Skartabellat jednak zabraniał szlachcie nowej nabywania dóbr ziemskich czyli bez przydania warunków osiadłości. Wobec wielu przypadków naruszenia tego przepisu w różnych instytucjach urzędniczych owe prawa bezwzględnie zostały zastosowane na wsi. Nobilitacje w krótszym czasie otrzymało wielu urzędników.
„
Król Uznawał już istniejące szlachectwo zagraniczne, a dla nowych kreowanych plebejuszów- krajowców przechodzi tera do rozpatrzenia stanowiska prawnego samych tylko nobilitowanych. Nie nadawać szlachcie nowej „ Officia et benefica” Benficium” znaczyła zatem tyle co łaska lub nadanie królewskie lub beneficjum duchowne. Szlachta nowa miała wzbroniony dostęp do wyższych godności kościelnych , kanonii, opactw , biskupstw etc. W zasadzie król nie ma nadawać urzędów i legacji, jednakże : wyjąwszy w wojsku dobrze zasłużonych i tych , którzy tak zdrowiem jako substancją swoją zaszczycali i zaszczycać będą całość tej ojczyzny” . Zatem zasługi wojenne skartabella, albo świadczenia jego materialnej treści na cele publiczne usuwają konieczność tych przepisów i stwarzają możność prawną nadania urzędu czy zlecenia legacji już pierwszemu uszlachconemu”
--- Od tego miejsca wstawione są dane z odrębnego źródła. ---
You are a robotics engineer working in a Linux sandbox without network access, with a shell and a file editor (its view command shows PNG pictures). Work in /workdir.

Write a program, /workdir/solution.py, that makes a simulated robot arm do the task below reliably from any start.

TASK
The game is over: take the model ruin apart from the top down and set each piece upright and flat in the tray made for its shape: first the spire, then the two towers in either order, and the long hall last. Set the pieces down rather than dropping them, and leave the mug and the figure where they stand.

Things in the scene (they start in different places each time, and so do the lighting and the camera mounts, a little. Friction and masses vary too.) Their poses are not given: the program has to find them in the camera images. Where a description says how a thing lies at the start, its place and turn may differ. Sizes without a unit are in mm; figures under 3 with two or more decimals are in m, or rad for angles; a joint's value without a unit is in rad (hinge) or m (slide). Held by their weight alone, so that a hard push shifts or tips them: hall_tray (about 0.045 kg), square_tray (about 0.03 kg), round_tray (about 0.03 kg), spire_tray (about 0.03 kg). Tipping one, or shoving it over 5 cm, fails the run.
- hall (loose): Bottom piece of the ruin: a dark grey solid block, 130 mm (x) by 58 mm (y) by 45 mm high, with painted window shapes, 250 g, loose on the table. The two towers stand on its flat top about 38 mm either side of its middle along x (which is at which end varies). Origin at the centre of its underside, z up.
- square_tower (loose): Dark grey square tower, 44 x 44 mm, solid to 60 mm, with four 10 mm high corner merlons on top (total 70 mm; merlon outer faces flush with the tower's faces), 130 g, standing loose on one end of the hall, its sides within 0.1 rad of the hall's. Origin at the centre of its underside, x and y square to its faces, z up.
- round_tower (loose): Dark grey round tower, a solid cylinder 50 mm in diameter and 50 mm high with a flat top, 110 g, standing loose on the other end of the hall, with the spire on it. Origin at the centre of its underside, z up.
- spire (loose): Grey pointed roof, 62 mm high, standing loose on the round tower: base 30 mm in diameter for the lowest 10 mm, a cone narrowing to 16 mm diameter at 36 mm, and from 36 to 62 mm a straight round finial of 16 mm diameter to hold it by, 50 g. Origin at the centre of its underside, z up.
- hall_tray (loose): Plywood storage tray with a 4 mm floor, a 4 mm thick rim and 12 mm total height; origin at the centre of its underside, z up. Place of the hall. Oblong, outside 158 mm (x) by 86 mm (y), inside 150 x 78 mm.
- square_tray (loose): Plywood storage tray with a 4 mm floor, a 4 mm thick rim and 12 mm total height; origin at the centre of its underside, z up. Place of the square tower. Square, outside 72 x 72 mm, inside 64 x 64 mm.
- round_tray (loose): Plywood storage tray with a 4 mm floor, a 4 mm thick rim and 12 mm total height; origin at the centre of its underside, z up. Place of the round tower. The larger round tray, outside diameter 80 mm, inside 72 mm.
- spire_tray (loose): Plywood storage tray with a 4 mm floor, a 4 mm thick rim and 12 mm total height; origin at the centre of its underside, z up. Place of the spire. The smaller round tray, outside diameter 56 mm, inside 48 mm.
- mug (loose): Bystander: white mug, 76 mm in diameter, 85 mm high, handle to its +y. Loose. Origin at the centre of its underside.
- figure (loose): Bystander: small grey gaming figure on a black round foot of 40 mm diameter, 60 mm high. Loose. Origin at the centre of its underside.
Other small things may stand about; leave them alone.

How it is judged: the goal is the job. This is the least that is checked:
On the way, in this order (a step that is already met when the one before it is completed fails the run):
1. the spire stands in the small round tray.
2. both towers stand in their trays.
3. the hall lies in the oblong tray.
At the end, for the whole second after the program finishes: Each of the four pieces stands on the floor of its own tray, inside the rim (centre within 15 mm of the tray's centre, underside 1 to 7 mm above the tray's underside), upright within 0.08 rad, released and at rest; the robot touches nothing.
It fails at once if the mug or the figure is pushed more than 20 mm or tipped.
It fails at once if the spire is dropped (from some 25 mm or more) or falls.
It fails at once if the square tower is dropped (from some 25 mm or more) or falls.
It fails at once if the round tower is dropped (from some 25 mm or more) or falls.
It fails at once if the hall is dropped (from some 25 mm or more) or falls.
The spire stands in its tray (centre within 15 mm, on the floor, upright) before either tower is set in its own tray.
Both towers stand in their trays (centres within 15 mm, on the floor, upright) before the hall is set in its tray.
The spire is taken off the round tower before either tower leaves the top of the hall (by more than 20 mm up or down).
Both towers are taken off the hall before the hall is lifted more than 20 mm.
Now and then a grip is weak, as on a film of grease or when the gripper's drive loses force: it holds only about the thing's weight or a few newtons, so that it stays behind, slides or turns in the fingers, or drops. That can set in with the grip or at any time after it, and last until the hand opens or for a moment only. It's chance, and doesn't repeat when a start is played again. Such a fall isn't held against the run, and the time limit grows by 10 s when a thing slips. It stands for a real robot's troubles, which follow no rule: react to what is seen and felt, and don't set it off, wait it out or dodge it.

Do czasu otrzymania praw czyli przez 100 lat potomkowie dzieci szlacheckich zaadoptowanych w Oporowie musiały ukrywać swoją tożsamość ujawniając ją dopiero w czwartym pokoleniu. Czyli około 1770 roku .
„
W 1773r powstaje ustawa , że każdy nowo uszlachcony winien w ciągu roku ( od daty ogłoszenia Konstytucji nabyć dobra ziemskie wartości co najmniej 50.000zł i dopiero po wykazaniu się nabyciem takiej majętności kancelaria królewska wyda mu przywilej nobilitacyjny. Gdyby do tego czasu nabycie nie nastąpiło . Uchwała sejmowa w przedmiocie nadania szlachectwa traci sama przez się znaczenie . Odtąd posiadanie dóbr ziemskich jest już nie tylko prawem szlachty nowej, ale zarazem warunkiem ważności aktu nobilitacyjnego”
W krótki sposób starałam się opisać państwu treść książki, którą w tej chwili opracowujemy. Połączyliśmy rodzinne siły żeby wyjaśnić nieprawidłowości występujące w Oporowie i analizowaliśmy tą parafię od sześciu lat.
Bartek Małecki rozwiązał jej zagadkę wraz z adopcjami oraz skartabellatem ja natomiast starałam się ten fakt opisać w sposób jasny i dostępny dla wszystkich zainteresowanych dodając także tło historyczne, prawne etc. bo temat jest trudny i skomplikowany nawet w opisie. Z powodu dużej ilości materiału prace nad książką jeszcze trwają. Wciąż dochodzą nowe fakty, które wymagają dokładnej analizy. W tym wątku w skrócie starałam się państwu opisać i przybliżyć jej tematykę tak z grubsza, bo uważam, że wszyscy zainteresowani swoimi przodkami powinni wiedzieć o niezgodnościach występujących w metrykach spowodowane prywatą i polityką, która do dzisiaj się nie zmieniła. Najlepiej wszystko zrzucić na nadinterpretację metryk, ośmieszyć publicznie, podważyć wiarygodność tylko dlatego, że nie jest ona zgodna ze starymi schematami. Nie trzymam urazy zapraszam do indeksacji najstarszych dostępnych metryk.
Źródło:
Spostrzeżenia indeksacyjne z metryk Oporowa
„Skartabellat w ustroju szlachectwa polskiego „ Oswald Balzer” Kraków 1911r.